家も建てました。仕事もかなり自分のペースで、自分の裁量でできるようになっていました。共稼ぎだったので家事は分担していました。忙しいながらも充実した日々でした。

そして4年半が経ちました。子どもはまだいませんでしたが、夫婦ふたりでうまくやっていけている、自分はそう思っていました。しかし、妻は違ったようです。ある日、妻が別の男性と付き合っていることがわかりました。ガラガラと音を立てて何かが崩れました。絶望しました。妻を責める気持ち、相手の男性を責める気持ち、それに、自分は妻を、家庭を本当に大事にしてきたんだろうかと自分自身を責める気持ちが入り乱れて、本当に気が狂いそうでした。
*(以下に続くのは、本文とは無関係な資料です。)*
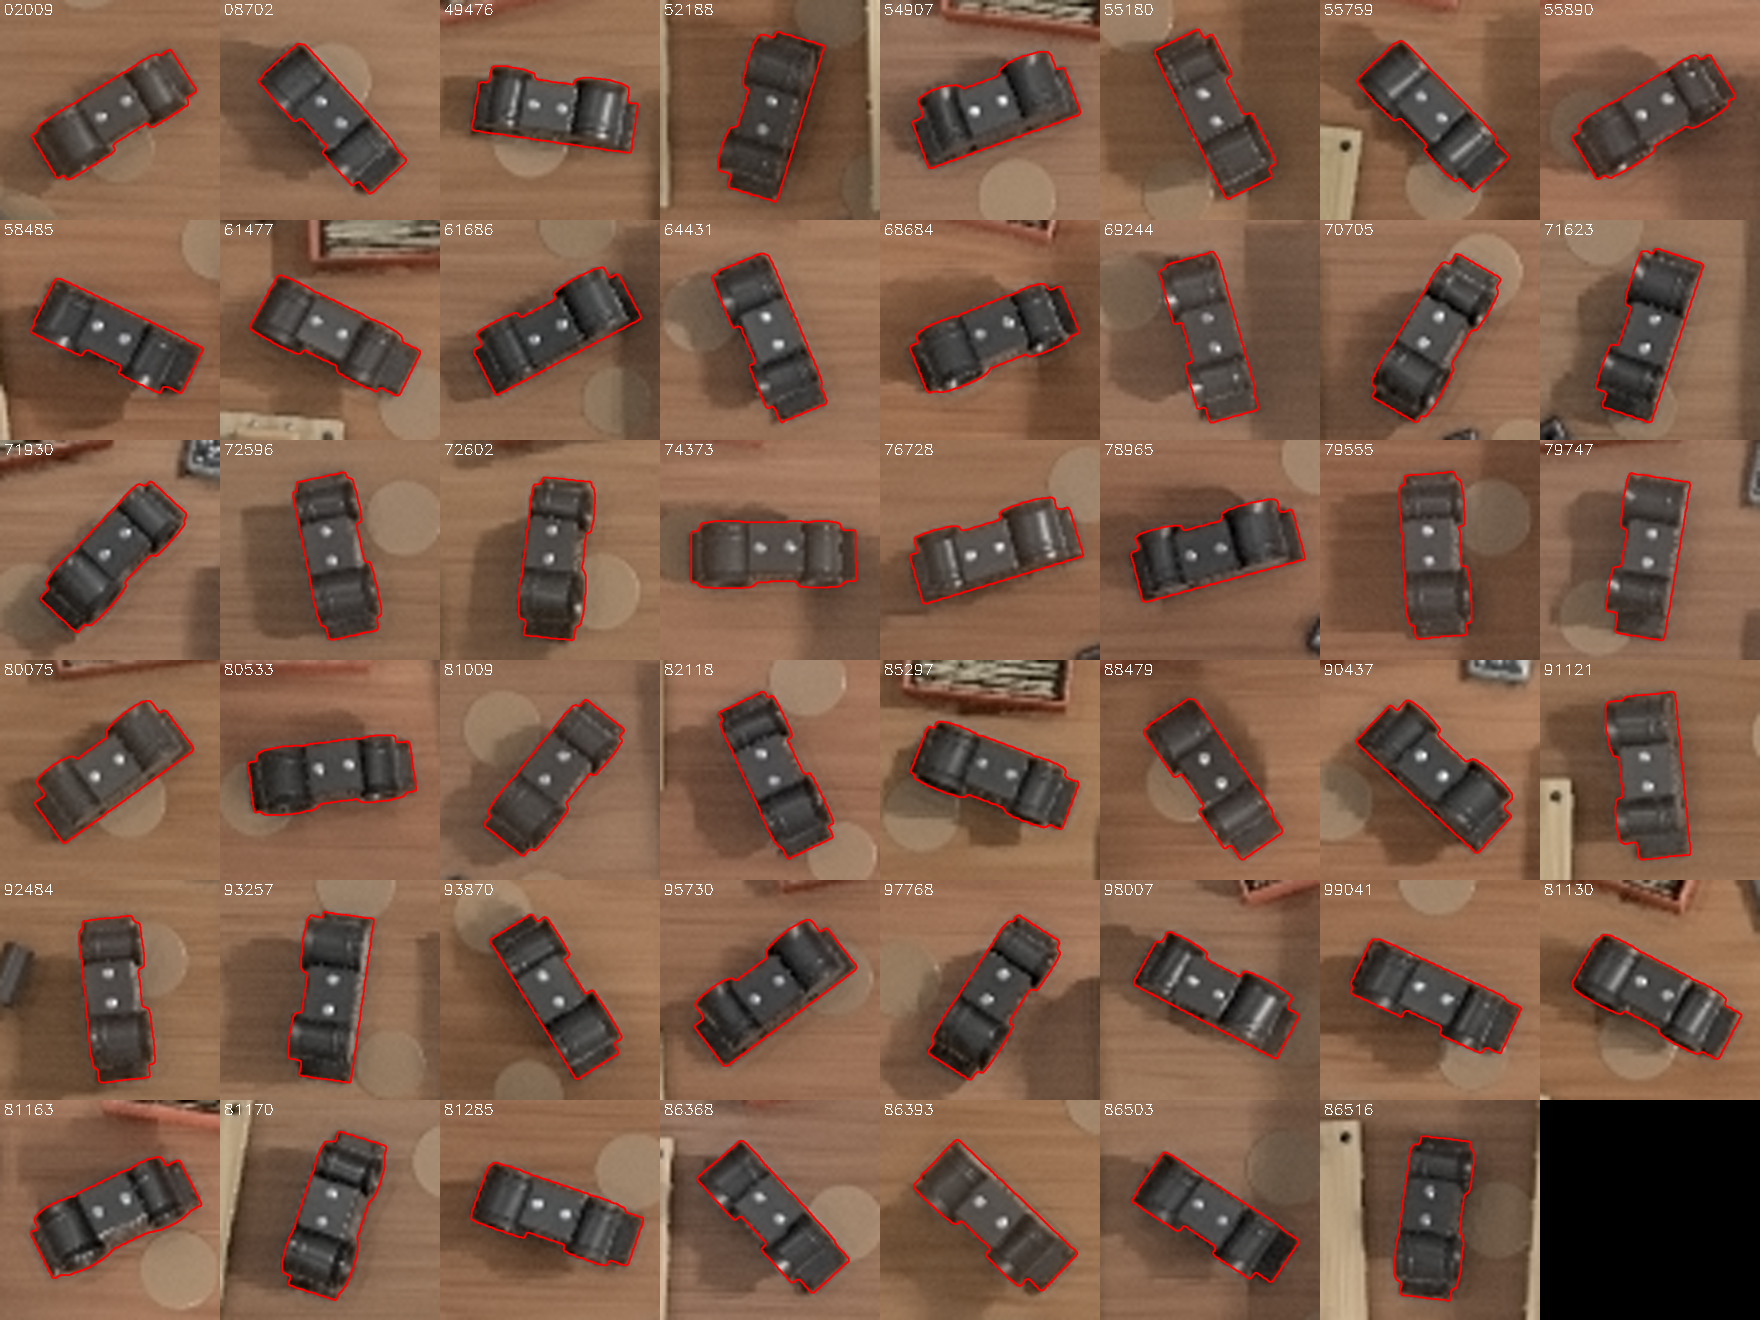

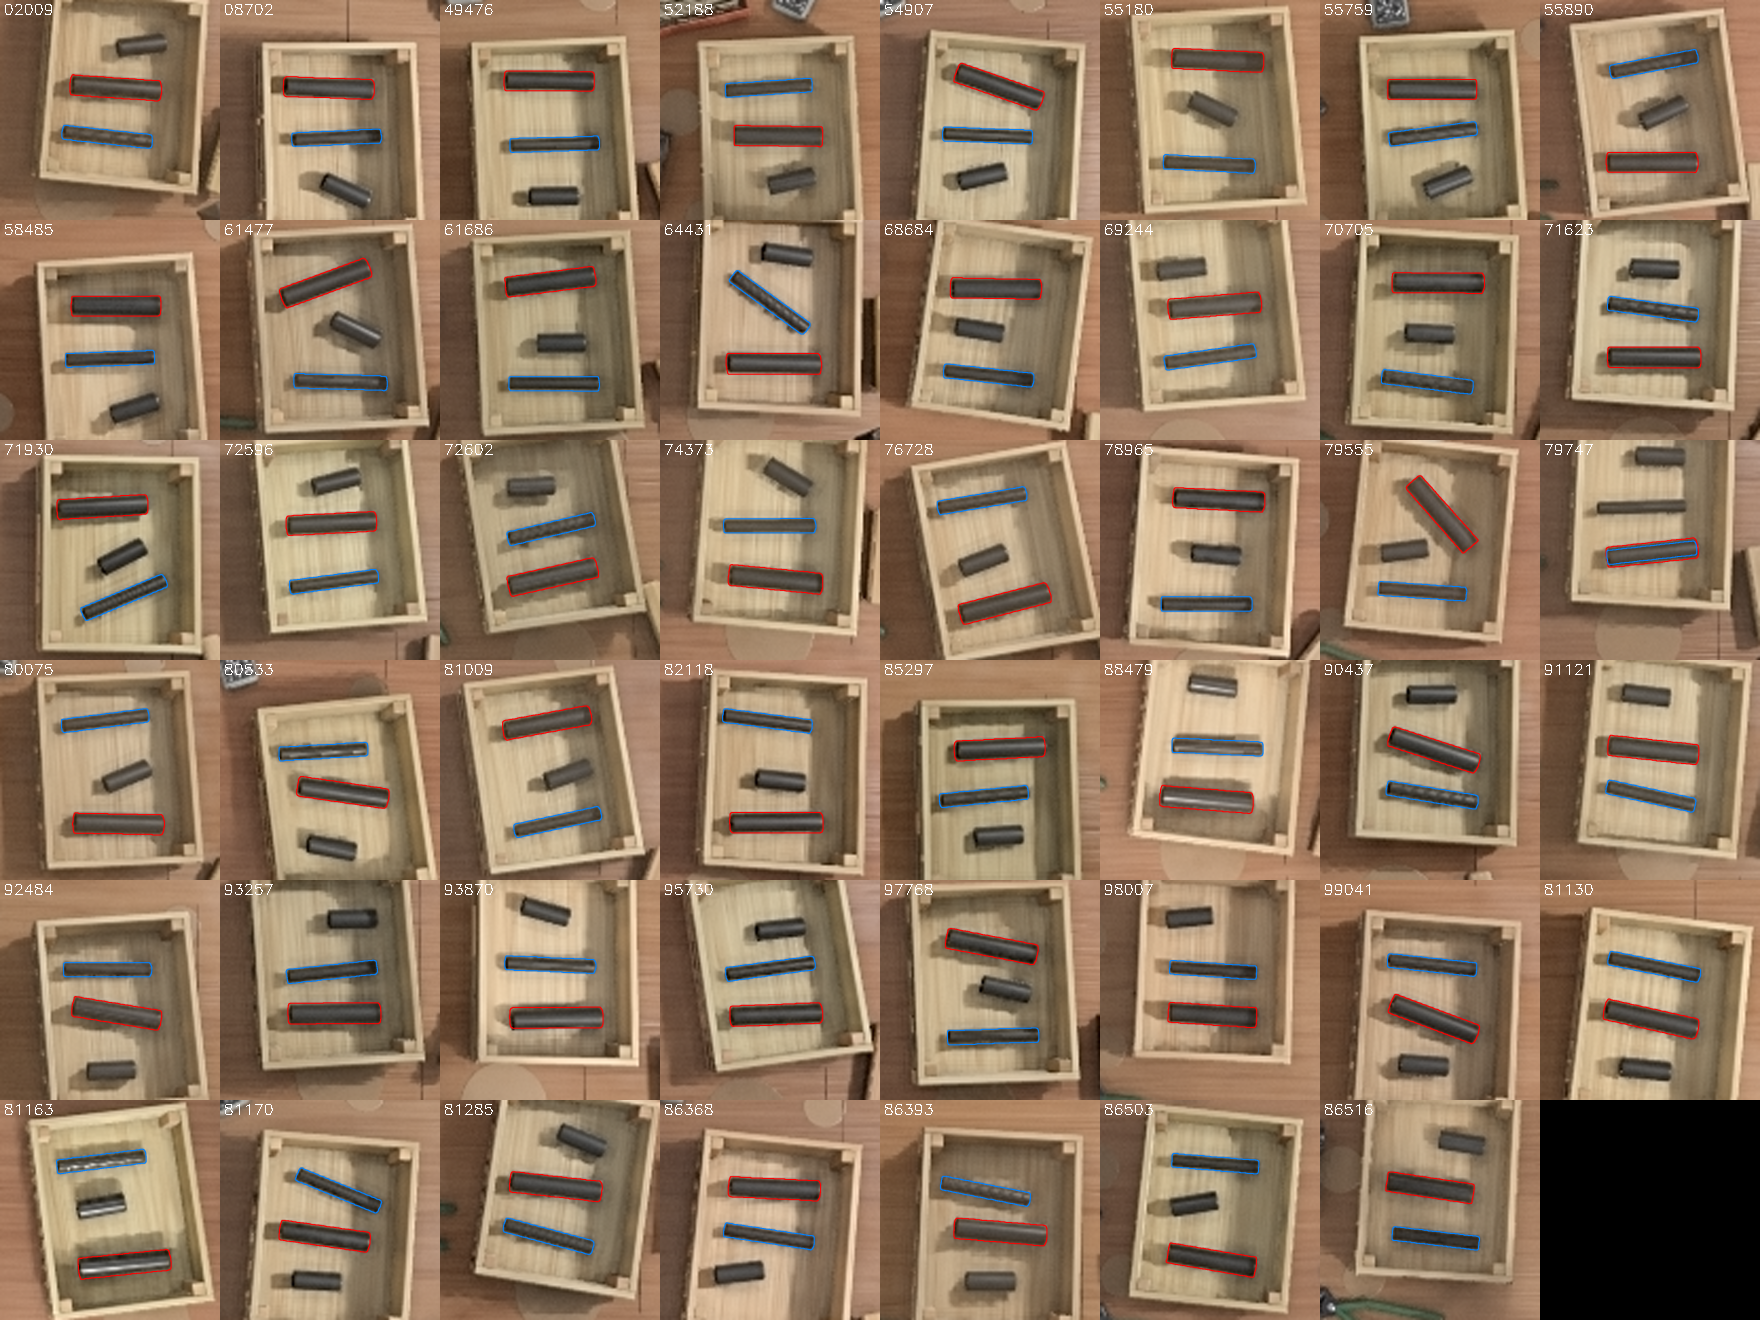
「こんな苦しみを味わうのであれば、あのとき死んでいればよかった。」あれだけ後悔し、恥ずかしい思いを味わったにもかかわらず、また、自殺することを考えました。かつて、自殺を図ったとき、あちこちの薬局を回って精神安定剤を買い求め、ビニールのひもを用意したことが鮮明に思い出されました。そしてあのときと全く同じように玄関でクビをつる準備をしました。

しかし、以前の後悔と恥ずかしさが思い出されたことに加えて、「これで死んだらあまりにもみじめじゃないか」という思いもあって、踏みとどまりました。妻とはそれから3ヵ月後に離婚しました。その傷が癒えたのかどうか、今自分でもよくわかりません。かつて自分を追い込んだのは仕事でしたが、今はがむしゃらに仕事に向き合うことで精神的な安定を保っています。皮肉なものです。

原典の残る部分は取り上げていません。